Il compagno (come del resto noi stesse) siamo persone, moderni uomini e donne impegnati e soggetti allo stress, alle emozioni, sensibili ai cambiamenti.

In quanto individui a volte nutriamo anche delle paure più o meno acute, può o meno forti e più o meno difficili da superare.

Negare l’amore, la collaborazione o l’affetto equivale a interrompere un percorso di comprensione e condivisione che va portato avanti insieme e in un regime di ampia e costante collaborazione anche affettiva (supporto emotivo).

Una donna che diventa madre, con l’arrivo del figlio, deve essere pronta a vedere il rapporto col marito cambiare: il bambino rappresenta un nuovo polo affettivo su cui gli interessi dei genitori devono convergere.

La collaborazione è uno degli elementi centrali e determinanti negli equilibri di coppia quando nasce un bambino e quando si forma un nucleo familiare.

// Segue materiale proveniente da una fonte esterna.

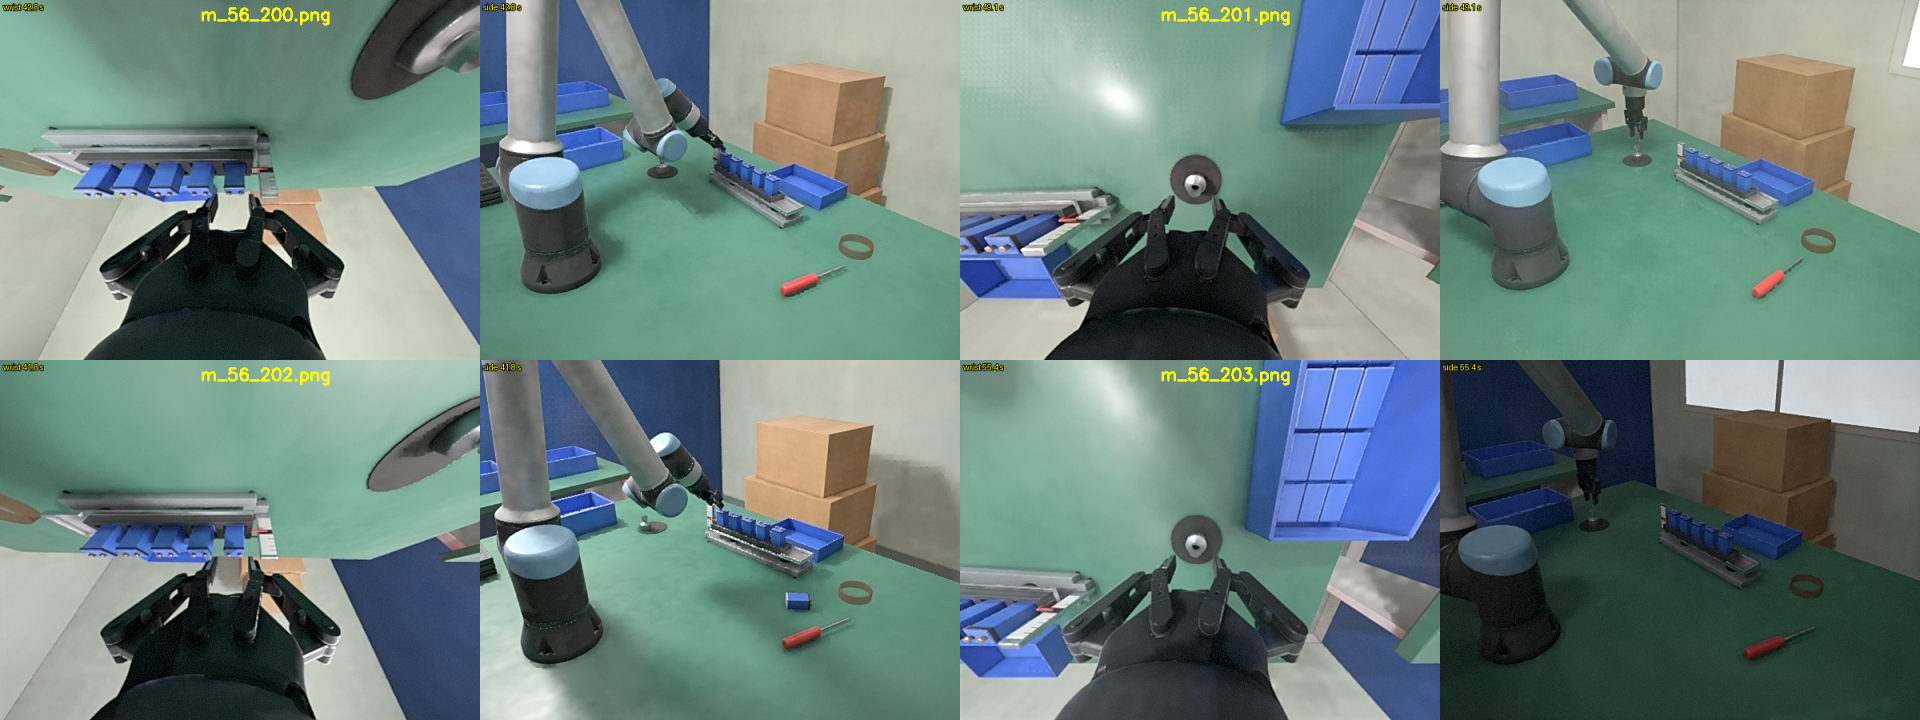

Tal volta i papà vanno “forzati” alla collaborazione, capita che il figlio appaia al padre come un’avventura troppo complicata; capita che il papà possa faticare ad entrare in contatto col bambino ovvero accade non di rado che l’empatia figlio-padre non sia istintiva e spontanea.

La donna, per sua stessa natura, gode di un’innata spinta alla maternità, spinta che normalmente funziona come una forza di propulsione capace di sostenere la mamma per tutto il periodo della cura intensiva ovvero quando (immediatamente dopo la nascita e per i primi mesi) il neonato ha bisogno di costanti attenzioni.

Mamma, impara sin da subito a ritagliarti degli spazi per te stessa;

lascia il bambino da solo col papà anche per pochi minuti, per una breve passeggiata, per concederti una seduta di bellezza a una messa in piega ai capelli oppure un caffè con un’amica.

Affidare ai padri dei compiti specifici significa coinvolgerli nella cura del bambino e favorire la costituzione di un graduale e positivo rapporto padre-figlio.

Non dite mai al papà <<Occupati di altro che è meglio>> o <<Faccio io>>, queste frasi sono guanti di sfida lanciati per sottolineare una insoddisfazione che nella coppia scava solo le distanze.

Se un papà sbaglia, il che può avvenire per inesperienza o per quella mancanza d’istinto “materno” di cui l’uomo “soffre”, la mamma ha il compito di “correggerlo” col sorriso e serenamente.

<<Facciamolo insieme>> è questa la chiave per la collaborazione e la più positiva frase che si possa pronunciare quando si è famiglia e quando ci sono novità, difficoltà, imprevisti da affrontare e fronteggiare.

Anche quando tutto sembra grigio e le forze quasi vengono meno, bisogna reagire e non arrendersi mai.

<<Voglio cambiare vita>> è una frase da non pronunciare mai, è una frase vuota, completamente priva di qualsivoglia obiettivo:

la vita non si cambia a parole si affronta con l’agire e l’agire pretende sogni, traguardi e pianificazioni.

<<Facciamo questa cosa per migliorare questa situazione>>, è così che si cresce serenamente e che serenamente si crescono ed educano i bambini. Ci si propone un fine ultimo e si organizza sulla base dello scopo un’azione, la felicità non starà tanto nel risultato quanto nell’impegno profuso.